Zhang X, Kindel G, Wülfert E, Hanin I
Department of Pharmacology and Experimental Therapeutics, Loyola University Chicago Stritch School of Medicine, Maywood, Illinois, USA.
Acta Anaesthesiol Scand. 1998 Sep;42(8):1004-9. doi: 10.1111/j.1399-6576.1998.tb05362.x.
Mivazerol is a new and selective alpha 2-adrenergic receptor agonist devoid of hypotensive effects (1, 2). Previous studies have demonstrated that mivazerol prevents hemodynamic instability during emergence from halothane anesthesia in rats (3). The present study was to determine whether glutamate and aspartate are involved in this action of mivazerol, at the second to third thoracic segments (T2-T3) of the spinal cord.
In vivo microdialysis in combination with high-performance liquid chromatography (HPLC) was employed in the study. Blood pressure (BP) and heart rate (HR) were recorded along with intrathecal (i.t.) microdialysis perfusion.

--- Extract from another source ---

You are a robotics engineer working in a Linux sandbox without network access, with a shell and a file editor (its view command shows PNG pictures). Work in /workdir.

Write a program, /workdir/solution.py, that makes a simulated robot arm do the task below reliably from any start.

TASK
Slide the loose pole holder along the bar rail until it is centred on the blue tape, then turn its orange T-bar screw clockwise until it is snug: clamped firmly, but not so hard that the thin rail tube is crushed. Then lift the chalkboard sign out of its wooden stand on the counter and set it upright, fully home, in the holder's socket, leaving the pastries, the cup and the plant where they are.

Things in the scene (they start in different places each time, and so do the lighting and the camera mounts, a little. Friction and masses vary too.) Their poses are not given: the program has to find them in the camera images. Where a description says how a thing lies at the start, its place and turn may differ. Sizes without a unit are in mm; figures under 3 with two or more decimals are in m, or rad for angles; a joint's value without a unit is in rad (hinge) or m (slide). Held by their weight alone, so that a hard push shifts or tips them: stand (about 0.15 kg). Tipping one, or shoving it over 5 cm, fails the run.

BP, HR and i.t. release of glutamate (GLU, pmol/microliter) were stable in the rats under 1.1% halothane anesthesia. However, halothane withdrawal immediately increased BP, HR, and i.t. release of GLU, and remained elevated for at least 2 h after withdrawal of halothane. Thirty minutes prior to halothane withdrawal, intravenous (i.v.) infusion of mivazerol (15 micrograms.kg-1.h-1) almost completely prevented the increases in HR (delta 18 +/- 7 vs delta 79 +/- 7 beats/min), and in the i.t. release of GLU (delta 10.3 +/- 3.7 vs delta 30.6 +/- 5.9; 112% vs 167%). Local i.t. microinjection of mivazerol (2.5 micrograms/kg) 2 min prior to withdrawal of halothane also blocked the HR responses, as well as on the i.t. release of GLU following halothane withdrawal.
The present study demonstrates that emergence from halothane anesthesia increases i.t. release of GLU, and that mivazerol has an inhibitory effect on the above, through its direct action on the spinal cord.
米伐折罗是一种新型选择性α₂肾上腺素能受体激动剂,无降压作用(1,2)。先前的研究表明,米伐折罗可预防大鼠氟烷麻醉苏醒期间的血流动力学不稳定(3)。本研究旨在确定谷氨酸和天冬氨酸是否参与米伐折罗在脊髓胸段第二至第三节段(T2 - T3)的这一作用。
本研究采用体内微透析结合高效液相色谱(HPLC)法。记录血压(BP)、心率(HR)以及鞘内(i.t.)微透析灌注情况。
在1.1%氟烷麻醉下,大鼠的BP、HR以及i.t.谷氨酸(GLU,pmol/微升)释放量稳定。然而,停用氟烷后立即出现BP、HR升高以及i.t. GLU释放增加,且在停用氟烷后至少2小时内持续升高。在停用氟烷前30分钟,静脉输注米伐折罗(15微克·千克⁻¹·小时⁻¹)几乎完全预防了HR升高(Δ18 ± 7对比Δ79 ± 7次/分钟)以及i.t. GLU释放增加(Δ10.3 ± 3.7对比Δ30.6 ± 5.9;112%对比167%)。在停用氟烷前2分钟鞘内局部微量注射米伐折罗(2.5微克/千克)也阻断了HR反应以及停用氟烷后i.t. GLU的释放。
本研究表明,氟烷麻醉苏醒会增加i.t. GLU释放,且米伐折罗通过对脊髓的直接作用对上述情况具有抑制作用。